>The options model matters: if you model an ambulance ride as a roulette wheel, you only expect to pay if you get very unlucky. If you model it as an option, you expect to pay even if you never use it.

There are plenty of services that have high fixed costs but low marginal costs, but we don't use the "options" framing. A movie costs tens to hundreds of millions to make, but otherwise costs very little to deliver. Their price are also fixed, rather than dynamically priced.

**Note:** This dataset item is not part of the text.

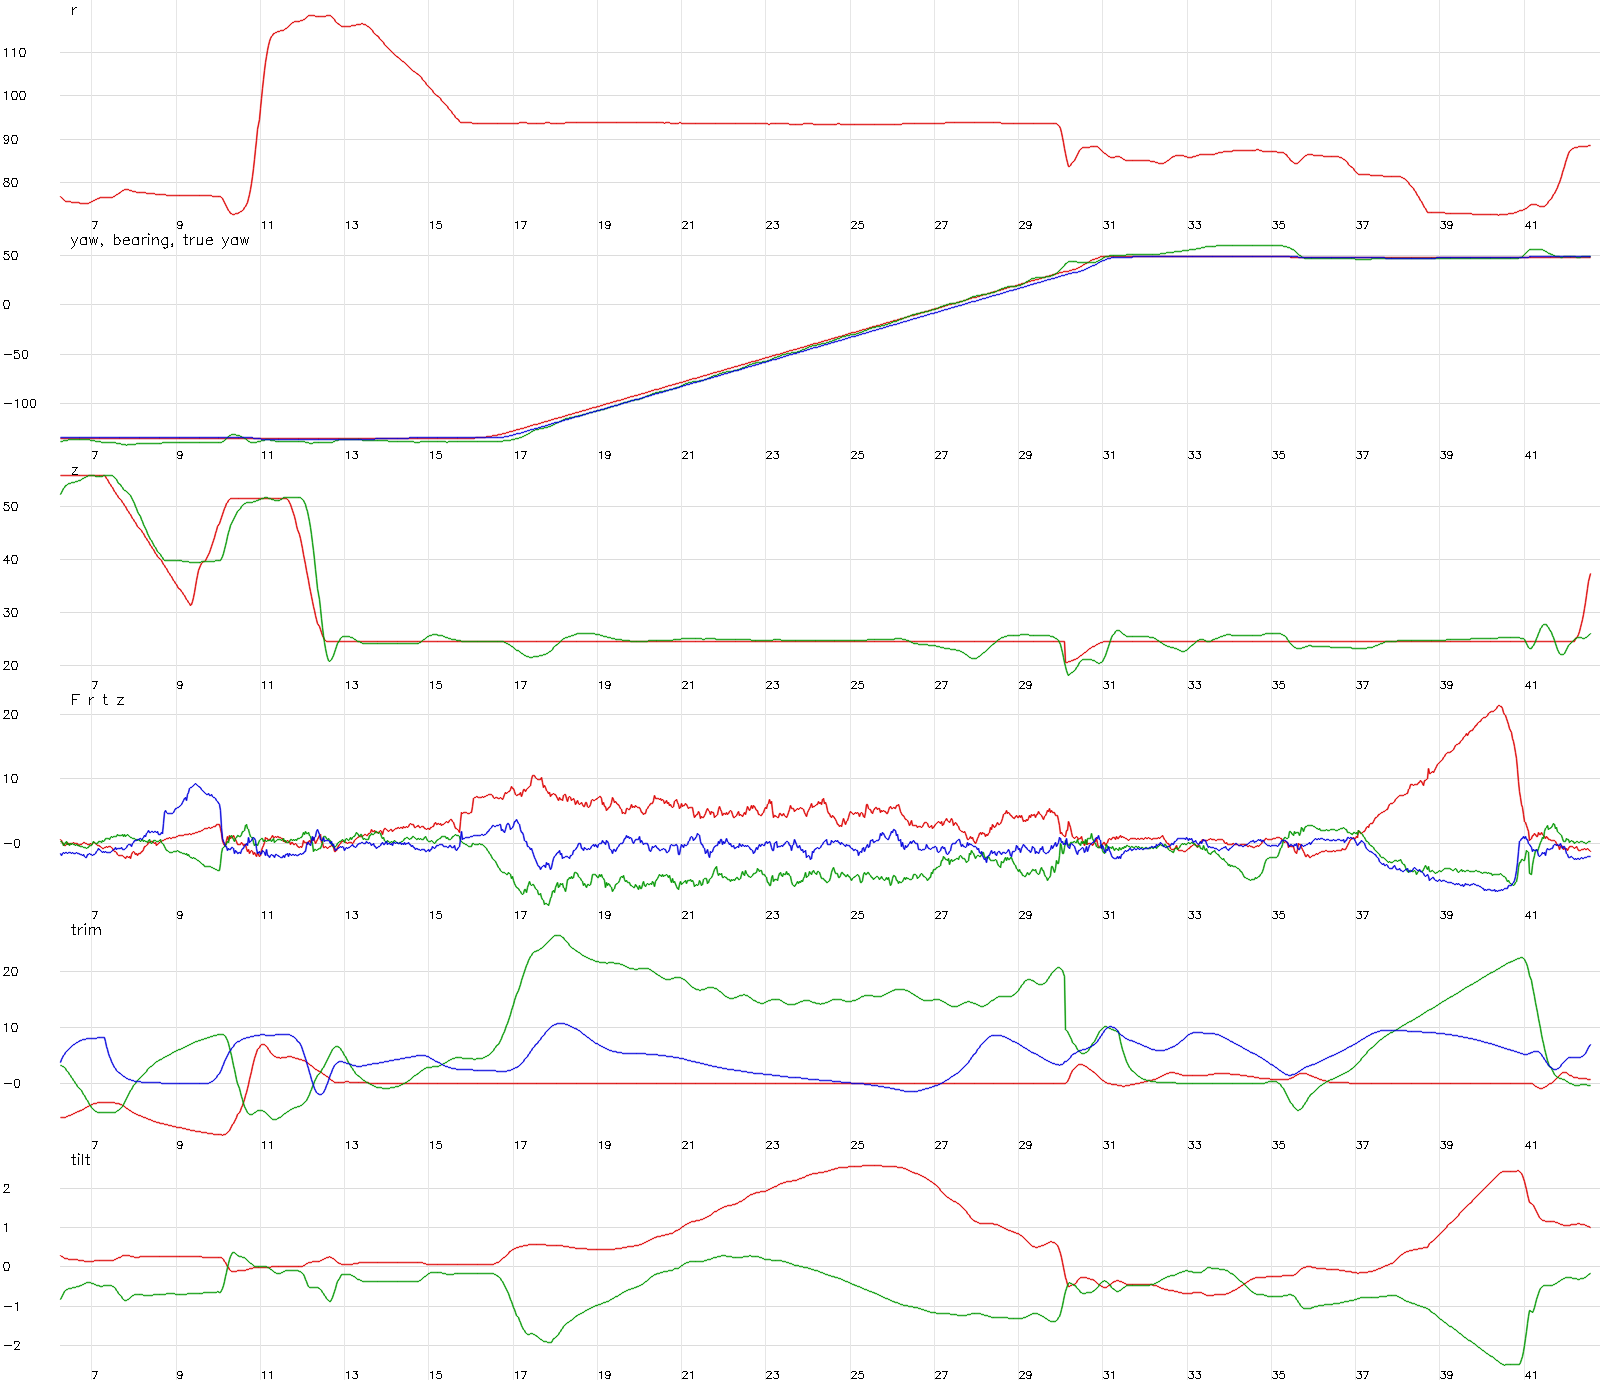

Yet when a movie bombs, nobody is like "wow I guess they shouldn't have been selling an option for 2 hours of entertainment for $20!". It's a price problem, first and foremost, caused by insurance companies and medicare strongarming them.

I don't think you fully grasped the concept of an option, which is why it isn't illustrative for you; no one is purchasing the right to see a movie regardless of how much it turns out to cost to show. It's the movie maker that would love to buy an option that makes you promise to buy a ticket, even if the movie turns out bad.

>I don't think you fully grasped the concept of an option, which is why it isn't illustrative for you

I perfectly do know what an option is. It's just not relevant to the discussion, or at least not necessary. If you're selling a service that costs $2k of amortized costs to provide for $300, because that's all medicare/insurance companies are willing to pay, that's not a problem because you're offering options, it's an issue because you're charging too little. You're losing money because the numbers simply don't pencil out, not because you sold a bunch of options and sharp jane st traders cleaned you out. In any other situation where you're charging less than what it costs to provide, people just call it "bad business model", not "you're selling options" or whatever.